Concerning the BMW cars, my understanding is that State Security Operatives stormed the Kufuor's' residence to check the cars there. They took three away and left him with the three vehicles which later became the subject of controversy. Now my questions are: Why did they not go with all the vehicles which the operatives claimed were state property at the time they stormed his residence? Why did they leave the three cars behind? Were the vehicles deliberately left there so that they could use them as an excuse to embarrass the immediate past President?
And even, if at all they wanted to retrieve those vehicles, was that the best way to go about it? Should it be put in the public domain? Was there any need to issue an ultimatum to the former President? What would have happened if those vehicles were not returned after the expiration of the ultimatum? Was there no dignified way the matter could have been resolved amicably instead of resorting to a deliberate attempt calculated to embarrass President Kufuor? The way and manner the National Security Co-coordinator is going about the “whole show” gives one the impression that he has a personal score to settle with the immediate past President. One should not expect such a language to come from a person holding such a sensitive position as National Security Co-coordinator.
This is one of the reasons why during the Kufuor Administration, I wrote a piece titled, “A School to Re-orientate Government Appointees is a Must”. I would want readers and the National Security Coordinator to go back and read that piece. It will help calm down tension in the country.
And by the way, when he said Kufuor went with some security gadgets meant for the protection of the sitting President, the National Security Coordinator should have gone ahead and mention the so-called security apparatus the immediate past President is alleged to have taken away. What are they and who told him they are with ex- President Kufuor? And if he could say with emphasis that they are with ex-President Kufuor, what prevents him from telling us the names of the Minister who are with the so-called “missing cars”? He could not and cannot mention any names because there are no cars with any former minister. Let them arrest and prosecute any former minister or top government functionary who is found with any government car and I will applaud him for a job well done.

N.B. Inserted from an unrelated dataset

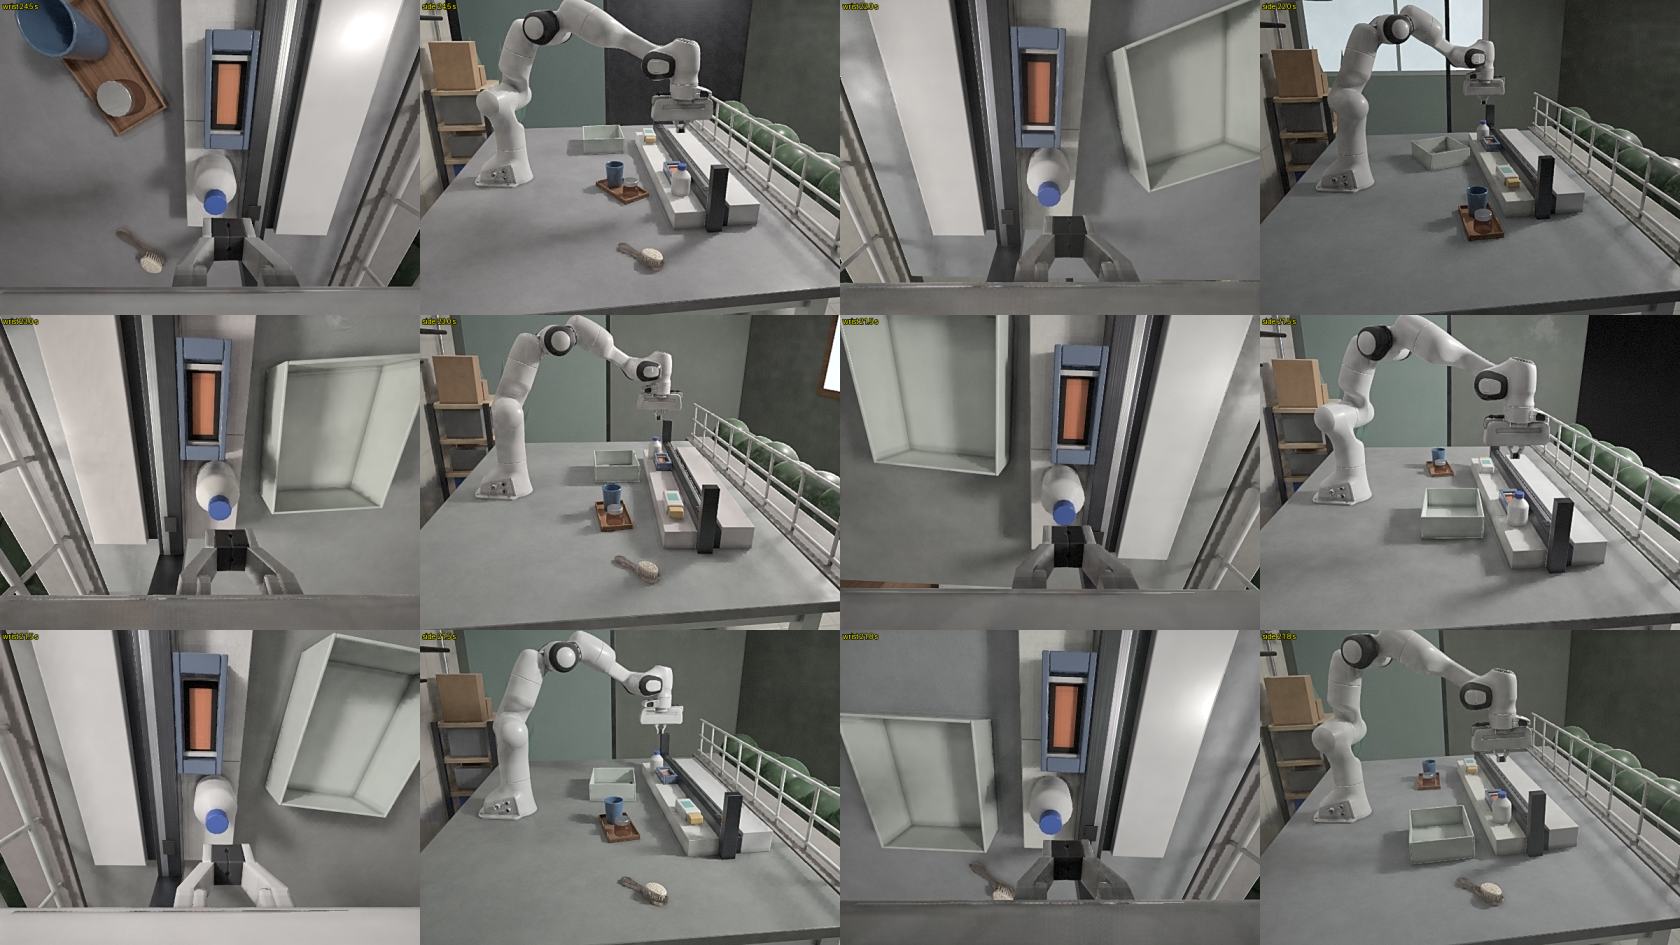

All that I have attempted to do is that, the time has come for us to move this nation forward. Whatever we did in ignorance should not be repeated. Let us do things in a civilized manner. To those who get up to abuse Ex President Kufuor and his ministers and refer to them as thieves, I would advise them to compile all the information at their disposal and hand them over to the appropriate authorities to enable them effect arrest and prosecution. If they did not trust the judiciary during the NPP's administration, this is the time to make their move since the judiciary is now under them. The ball is now in their court and they can play it the way they want.
Let us all try to build one and united country devoid of rancour, bitterness, acrimony and divisiveness. Let us strive to build on what our forefathers bequeathed to us. The past cannot be changed. But we must work through the present in order to shape the future.